Ciel kept that strong gaze up as he unfastened the button of Sebastian's pants and pulled the zipper down, sliding his hand into the man's boxers. The saliva on his palm was both soothing and maddening when it touched Sebastian's heated flesh, and it was all he could do to stop himself bucking into the boy's hand. Ciel was merciless with his strokes, purposefully slow and drawn out, and the tiny grin, barely there but undeniably impish, made it clear that the unfair pace was entirely intentional.

Despite having done the very same thing to himself that Ciel was doing now so many times before, there was something much more exciting just from the knowledge that it was not his hand bringing forth that blinding exhilaration. Ciel's palm was smooth, untouched by the manual labour that had toughened Sebastian's own palm and left rough calluses upon his fingers, and Sebastian was very much aware of that smoothness as it ran over him with a maddening slowness.

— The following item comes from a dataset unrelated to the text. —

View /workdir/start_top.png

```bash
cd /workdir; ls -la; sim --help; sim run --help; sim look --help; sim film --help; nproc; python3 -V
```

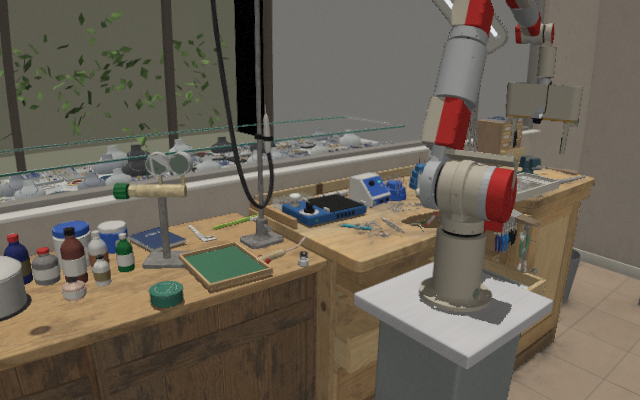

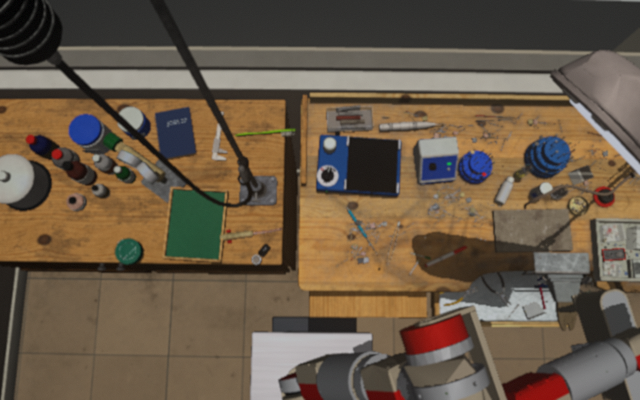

When Ciel finally took mercy and quickened his pace, giving Sebastian the same dizzying moment of euphoria that he had granted the boy not long before, it was not with the same determined restraint that Ciel had had. Ciel had been able to muffle himself with the desire to be quiet alone. Sebastian had to press his face into the curve of Ciel's neck to even try to quiet himself.

As Sebastian caught his breath, coming down from the moment of pleasure, Ciel squirmed free of his position caught between the man and the bed and disappeared into the bathroom. He returned just as soon as he left, wiping his hand with a damp cloth, tossing it over to Sebastian when he was done.

"It must be near the end of your shift by now," the boy said, retying the string of his pants.

Sebastian had never been one for being speechless, some sort of response always hiding behind his lips no matter what the situation, so it was all the more frustrating when he could gather no words to say as he wiped himself down with the cloth. Still, he was also never one to let someone else have the last word, so as he finished arranging himself and made to leave the room, he tossed back, "If we're really going to do... this, then I have a rule of my own."

Sceptical, Ciel hesitantly replied, "Go on."

"You're going to have to start brushing your hair. I do have standards, you know."